By the time the main doors opened and Rita walked in, her eyes zeroing in on him like a predator, he felt confident enough to keep himself from throwing up from anxiety.
"Mister Malfoy," she said, a coldly triumphant smile on her face. "I cannot tell you how delighted your invitation made me. You've certainly set the wizarding world on its head."
"I rather think it was your articles that saw to that," he said, slightly inclining his head towards her in greeting.
At the far end of the classroom, the students noticed her and her photographer coming in and began to whisper amongst each other, craning their heads to get a better look. Hagrid quickly moved to block their view and set them back to work, glancing once over his shoulder to see if Draco was looking at him.
"It's been a few years since we last did business together," she said as she sat down opposite him and opened her bag. "You've changed since then."
"The years have not been kind," he replied. "And I admit, I missed the pleasure of your articles during your sabbatical."
Her smile turned a little wary. "Well, we all need a break now and then." She pulled out a quill and parchment, looking a little awkward as she held the feather between her long nails. "Dumbledore's letter insisted that I not use my usual quill, so you'll forgive me if I'm often looking at my notes. Now then, shall we start? Can you confirm for me that the rumors are true that you are a dark wizard?"
"I am."
If anything, her eyes gleamed even more. "And how long have you been a dark wizard?"
He opened his mouth, hesitated, then shook his head. "It's not as if I turned into one overnight. It's like asking how long you've been a light wizard. I grew up dark."
"'Light wizard'?" she asked. "Is that what dark wizards call the rest of society?"
Tempted to give her the same answer he'd given Harry about blood traitors and mudbloods, he ruefully shook his head. "No, I'm afraid that was someone else's term I've picked up."
"Then it's true that others in the school knew what you were before the headmaster's speech?"
That was a loaded question. If he said no, she might trap him later in the lie. If he said yes, that made it sound like there was a conspiracy running the school. So he gave a reply that didn't quite answer her question. "Rumors were certainly flying around the school before he spoke. Enough students were so sure that they attacked me in the dungeons."
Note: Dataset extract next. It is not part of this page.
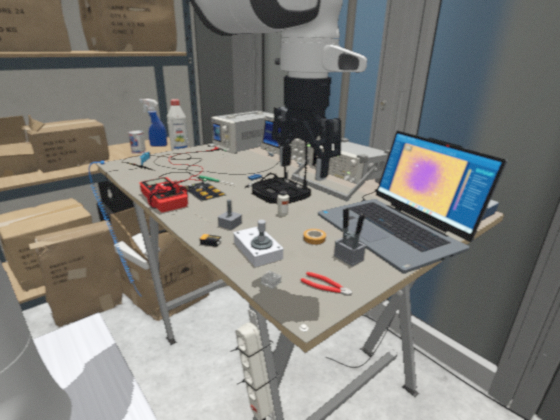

"Is this the attack that put several Ravenclaw and Hufflepuff in Hogwart's hospital? I've heard you cast a plague curse as well as summoned hundreds of ravens before nearly killing everyone with lightning."
"You make it sound like I'm some great duelist," he sighed. He almost laughed, but he knew that could be twisted around to make him look like their suffering amused him. Which it did, the bastards deserved all he'd inflicted upon them and more, but she didn't need to know that. "But I would have died if Harry Potter hadn't saved me."
"That seems rather farfetched. No wizard has ever protected a dark wizard."
"Until now. Harry's suffered his own share of attacks from you honest wizards and the press. I suppose that made him more sympathetic."
"But you were never Harry Potter's friend before this year," she argued, leaning back in her seat. Her eyes glittered like two more jewels in her glasses. "You--"
"I know what I've done to him," he said over her, hoping he looked suitably penitent. "It's a testament to his character that he's been able to forgive me. In fact, we've become friends. Until the Slytherins finally came home, this year would have been extremely lonely if he hadn't been there with me."
Rita looked torn in two and he guessed that she wanted to pursue both topics, both his suspicious sudden relationship with Harry and the return of an entire house full of students. But only for a moment. She knew what her readers would really want.
"Let's talk about the Slytherins," she said. "Dozens of children disappeared so thoroughly that the Ministry couldn't find them for months only to turn up at Hogwarts one night, and no one has come forward with a reason as to why."
"Because they were doing what I did at the start of the school year," he said, feeling a little triumphant as he shifted the conversation to his own ends. "Running and hiding from You-Know-Who."
Using the wizarding world's moniker for the dark lord felt silly, but he didn't dare call Voldemort the dark lord in front of her, not now when his loyalties were in question. Plus he didn't seem to need a more impressive name. Beneath Rita's professional demeanor lurked a tiny bit of apprehension.
"I was under the impression," she said, "that You-Know-Who didn't want children around until they came of age. That was the excuse given by many families to keep their children from being tried at the Wizengamot when he disappeared the last time."
"That doesn't stop him from using children as hostages against their parents," he said. "Last time many people were forced to serve him as if he'd used an imperio curse simply out of fear of what he'd do their children. This time we would not let that happen. The same night that many Death Eaters escaped the dar--You-Know-Who, several of the older students gathered every child from every fleeing family and took them into the forest."
"Alone?" she asked.
His respect for her rose slightly. She seemed genuinely concerned.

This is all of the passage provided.